The Gulf has a long way to go to catch up with the Western world and other areas in giving freedom to the media. These countries face many dilemmas, among them the need to maintain their heritage and traditions in a fast-changing world, with their oil wealth having given them the comforts and benefits of modern living and conveniences. The leaders realise that their societies will change, but they do not wish the changes to be disruptive, leading their people to the agonies of rootlessness or worse.

In managing the change, the Gulf states have decided that they must also, in varying degrees, manage the media.
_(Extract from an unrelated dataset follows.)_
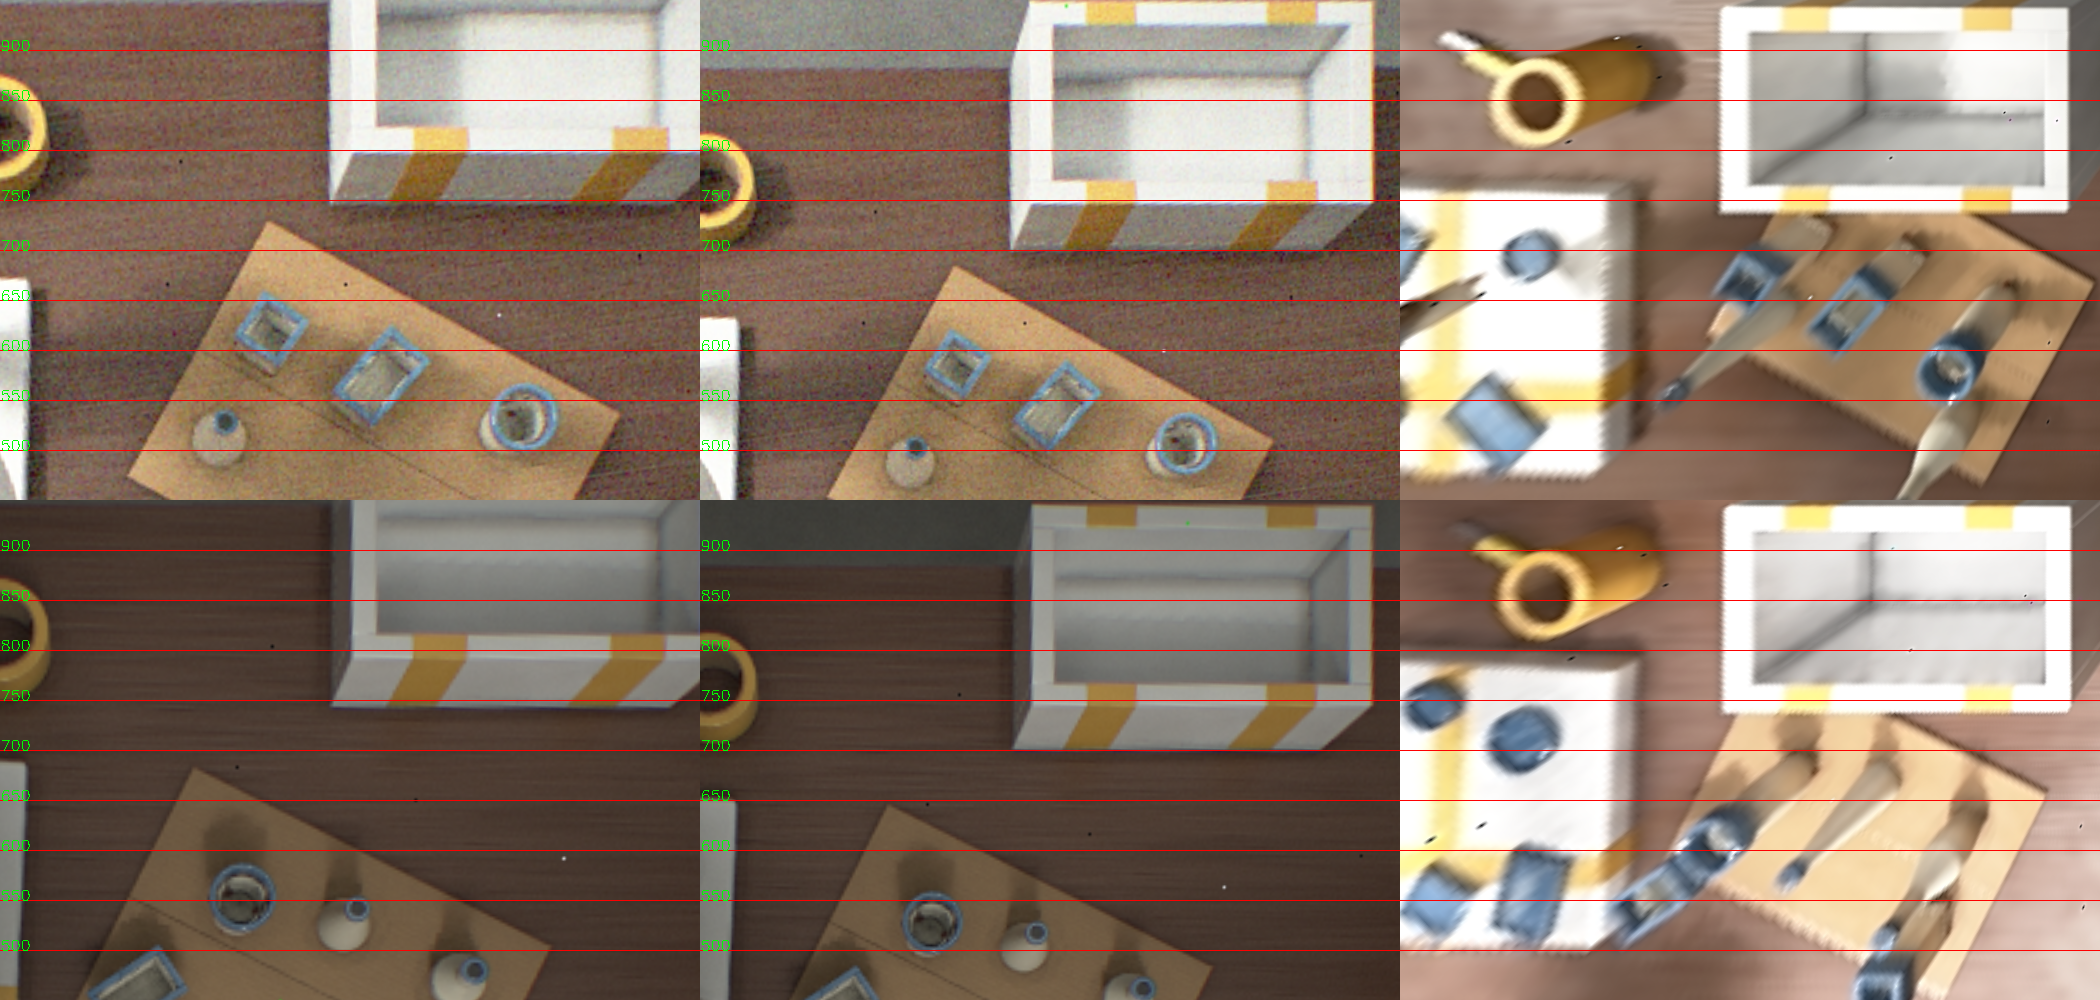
The publication of Arabic newspapers abroad and starting a free and saucy satellite channel serve as safety waIves, but the question those in authority must ask themselves is that if Kuwait can live with a relatively free Press, what prevents them from emulating it?


This paper was presented to the International Press Institute's seminar on Media and Democracy in the Arab World, Amman, Jordan, 3-4 February, 2000.

S. Nihal Singh has been editor of Khaleej Times, Dubai, since January 1994 and was previously editor of the Calcutta Statesman, editor-in-chief of the Indian Express and founding editor of the Indian Post. He was a senior associate of the Carnegie Endowment for Internation Peace in New York and Project Director of New York’s Twentieth Century Fund in Paris on Unesco. He won the International Editor of the Year award of the Atlas Press Service in New York for his role as editor during India’s Emergency in the midSeventies. He is the author of several books, including ‘The Yogi and the Bear’ on Indo-Soviet relations, ‘The Rise and Fall Of Unesco’ and ‘The Rocky Road of Indian Democracy’.